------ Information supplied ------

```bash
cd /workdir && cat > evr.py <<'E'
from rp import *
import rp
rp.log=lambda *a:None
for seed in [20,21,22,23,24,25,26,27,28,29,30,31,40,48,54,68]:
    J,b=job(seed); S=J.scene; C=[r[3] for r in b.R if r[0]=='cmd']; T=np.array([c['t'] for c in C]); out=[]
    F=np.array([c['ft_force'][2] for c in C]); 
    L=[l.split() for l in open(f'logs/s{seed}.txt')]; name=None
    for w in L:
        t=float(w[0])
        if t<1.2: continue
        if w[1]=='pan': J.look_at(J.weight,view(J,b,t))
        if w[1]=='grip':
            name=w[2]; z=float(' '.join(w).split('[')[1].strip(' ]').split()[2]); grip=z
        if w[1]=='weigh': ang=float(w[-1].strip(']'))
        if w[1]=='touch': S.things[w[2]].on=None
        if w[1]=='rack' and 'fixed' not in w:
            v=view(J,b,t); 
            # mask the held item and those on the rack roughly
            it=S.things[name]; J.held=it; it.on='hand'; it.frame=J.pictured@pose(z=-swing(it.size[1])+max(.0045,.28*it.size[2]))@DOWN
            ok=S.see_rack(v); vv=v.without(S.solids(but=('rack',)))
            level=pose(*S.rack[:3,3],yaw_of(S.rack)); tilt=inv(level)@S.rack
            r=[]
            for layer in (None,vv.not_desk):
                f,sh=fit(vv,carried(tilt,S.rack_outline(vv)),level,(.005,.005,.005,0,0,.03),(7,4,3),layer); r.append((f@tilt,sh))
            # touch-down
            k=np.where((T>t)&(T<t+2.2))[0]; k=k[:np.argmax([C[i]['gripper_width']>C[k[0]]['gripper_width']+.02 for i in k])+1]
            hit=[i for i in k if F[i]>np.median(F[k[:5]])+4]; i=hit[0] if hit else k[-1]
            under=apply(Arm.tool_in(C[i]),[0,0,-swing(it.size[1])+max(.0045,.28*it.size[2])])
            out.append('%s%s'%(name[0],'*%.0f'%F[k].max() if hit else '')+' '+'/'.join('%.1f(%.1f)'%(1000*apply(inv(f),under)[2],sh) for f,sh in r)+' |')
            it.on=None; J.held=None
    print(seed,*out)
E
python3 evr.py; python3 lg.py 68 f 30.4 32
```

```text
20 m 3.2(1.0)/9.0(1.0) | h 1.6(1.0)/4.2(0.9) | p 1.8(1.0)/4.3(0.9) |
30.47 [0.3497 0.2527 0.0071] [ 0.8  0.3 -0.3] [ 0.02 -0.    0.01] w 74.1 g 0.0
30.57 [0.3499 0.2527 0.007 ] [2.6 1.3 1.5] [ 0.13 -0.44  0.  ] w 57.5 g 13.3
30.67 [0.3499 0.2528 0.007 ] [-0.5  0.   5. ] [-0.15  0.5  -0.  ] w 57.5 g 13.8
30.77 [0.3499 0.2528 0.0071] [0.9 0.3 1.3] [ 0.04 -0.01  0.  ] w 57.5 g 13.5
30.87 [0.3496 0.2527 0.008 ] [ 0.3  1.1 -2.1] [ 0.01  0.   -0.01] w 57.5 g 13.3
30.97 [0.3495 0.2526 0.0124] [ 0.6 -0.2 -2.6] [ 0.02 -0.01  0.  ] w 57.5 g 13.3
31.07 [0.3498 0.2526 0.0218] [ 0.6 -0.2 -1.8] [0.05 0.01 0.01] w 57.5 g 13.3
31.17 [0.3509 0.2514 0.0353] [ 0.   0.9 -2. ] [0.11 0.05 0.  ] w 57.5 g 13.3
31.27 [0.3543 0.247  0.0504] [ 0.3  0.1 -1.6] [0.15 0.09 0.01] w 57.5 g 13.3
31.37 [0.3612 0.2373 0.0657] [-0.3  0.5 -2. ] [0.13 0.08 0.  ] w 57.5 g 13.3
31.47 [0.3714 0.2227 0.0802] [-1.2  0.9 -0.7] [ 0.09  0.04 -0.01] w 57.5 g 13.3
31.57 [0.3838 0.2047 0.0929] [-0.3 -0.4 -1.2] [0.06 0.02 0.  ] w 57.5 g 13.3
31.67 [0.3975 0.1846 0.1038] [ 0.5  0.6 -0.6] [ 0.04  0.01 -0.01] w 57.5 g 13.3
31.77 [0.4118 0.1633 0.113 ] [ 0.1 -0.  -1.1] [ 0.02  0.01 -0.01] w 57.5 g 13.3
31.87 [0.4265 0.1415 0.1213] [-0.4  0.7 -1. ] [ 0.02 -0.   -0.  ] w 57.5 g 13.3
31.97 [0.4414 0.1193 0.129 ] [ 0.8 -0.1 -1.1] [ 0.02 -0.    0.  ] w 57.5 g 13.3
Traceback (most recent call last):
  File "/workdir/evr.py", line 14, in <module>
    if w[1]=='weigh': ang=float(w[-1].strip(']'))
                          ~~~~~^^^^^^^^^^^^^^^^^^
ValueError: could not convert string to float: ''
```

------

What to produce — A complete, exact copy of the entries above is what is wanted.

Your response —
```bash
cd /workdir && cat > evr.py <<'E'
from rp import *
import rp
rp.log=lambda *a:None
for seed in [20,21,22,23,24,25,26,27,28,29,30,31,40,48,54,68]:
    J,b=job(seed); S=J.scene; C=[r[3] for r in b.R if r[0]=='cmd']; T=np.array([c['t'] for c in C]); out=[]
    F=np.array([c['ft_force'][2] for c in C]); 
    L=[l.split() for l in open(f'logs/s{seed}.txt')]; name=None
    for w in L:
        t=float(w[0])
        if t<1.2: continue
        if w[1]=='pan': J.look_at(J.weight,view(J,b,t))
        if w[1]=='grip':
            name=w[2]; z=float(' '.join(w).split('[')[1].strip(' ]').split()[2]); grip=z
        if w[1]=='weigh': ang=float(w[-1].strip(']'))
        if w[1]=='touch': S.things[w[2]].on=None
        if w[1]=='rack' and 'fixed' not in w:
            v=view(J,b,t); 
            # mask the held item and those on the rack roughly
            it=S.things[name]; J.held=it; it.on='hand'; it.frame=J.pictured@pose(z=-swing(it.size[1])+max(.0045,.28*it.size[2]))@DOWN
            ok=S.see_rack(v); vv=v.without(S.solids(but=('rack',)))
            level=pose(*S.rack[:3,3],yaw_of(S.rack)); tilt=inv(level)@S.rack
            r=[]
            for layer in (None,vv.not_desk):
                f,sh=fit(vv,carried(tilt,S.rack_outline(vv)),level,(.005,.005,.005,0,0,.03),(7,4,3),layer); r.append((f@tilt,sh))
            # touch-down
            k=np.where((T>t)&(T<t+2.2))[0]; k=k[:np.argmax([C[i]['gripper_width']>C[k[0]]['gripper_width']+.02 for i in k])+1]
            hit=[i for i in k if F[i]>np.median(F[k[:5]])+4]; i=hit[0] if hit else k[-1]
            under=apply(Arm.tool_in(C[i]),[0,0,-swing(it.size[1])+max(.0045,.28*it.size[2])])
            out.append('%s%s'%(name[0],'*%.0f'%F[k].max() if hit else '')+' '+'/'.join('%.1f(%.1f)'%(1000*apply(inv(f),under)[2],sh) for f,sh in r)+' |')
            it.on=None; J.held=None
    print(seed,*out)
E
python3 evr.py; python3 lg.py 68 f 30.4 32
```

```text
20 m 3.2(1.0)/9.0(1.0) | h 1.6(1.0)/4.2(0.9) | p 1.8(1.0)/4.3(0.9) |
30.47 [0.3497 0.2527 0.0071] [ 0.8  0.3 -0.3] [ 0.02 -0.    0.01] w 74.1 g 0.0
30.57 [0.3499 0.2527 0.007 ] [2.6 1.3 1.5] [ 0.13 -0.44  0.  ] w 57.5 g 13.3
30.67 [0.3499 0.2528 0.007 ] [-0.5  0.   5. ] [-0.15  0.5  -0.  ] w 57.5 g 13.8
30.77 [0.3499 0.2528 0.0071] [0.9 0.3 1.3] [ 0.04 -0.01  0.  ] w 57.5 g 13.5
30.87 [0.3496 0.2527 0.008 ] [ 0.3  1.1 -2.1] [ 0.01  0.   -0.01] w 57.5 g 13.3
30.97 [0.3495 0.2526 0.0124] [ 0.6 -0.2 -2.6] [ 0.02 -0.01  0.  ] w 57.5 g 13.3
31.07 [0.3498 0.2526 0.0218] [ 0.6 -0.2 -1.8] [0.05 0.01 0.01] w 57.5 g 13.3
31.17 [0.3509 0.2514 0.0353] [ 0.   0.9 -2. ] [0.11 0.05 0.  ] w 57.5 g 13.3
31.27 [0.3543 0.247  0.0504] [ 0.3  0.1 -1.6] [0.15 0.09 0.01] w 57.5 g 13.3
31.37 [0.3612 0.2373 0.0657] [-0.3  0.5 -2. ] [0.13 0.08 0.  ] w 57.5 g 13.3
31.47 [0.3714 0.2227 0.0802] [-1.2  0.9 -0.7] [ 0.09  0.04 -0.01] w 57.5 g 13.3
31.57 [0.3838 0.2047 0.0929] [-0.3 -0.4 -1.2] [0.06 0.02 0.  ] w 57.5 g 13.3
31.67 [0.3975 0.1846 0.1038] [ 0.5  0.6 -0.6] [ 0.04  0.01 -0.01] w 57.5 g 13.3
31.77 [0.4118 0.1633 0.113 ] [ 0.1 -0.  -1.1] [ 0.02  0.01 -0.01] w 57.5 g 13.3
31.87 [0.4265 0.1415 0.1213] [-0.4  0.7 -1. ] [ 0.02 -0.   -0.  ] w 57.5 g 13.3
31.97 [0.4414 0.1193 0.129 ] [ 0.8 -0.1 -1.1] [ 0.02 -0.    0.  ] w 57.5 g 13.3
Traceback (most recent call last):
  File "/workdir/evr.py", line 14, in <module>
    if w[1]=='weigh': ang=float(w[-1].strip(']'))
                          ~~~~~^^^^^^^^^^^^^^^^^^
ValueError: could not convert string to float: ''
```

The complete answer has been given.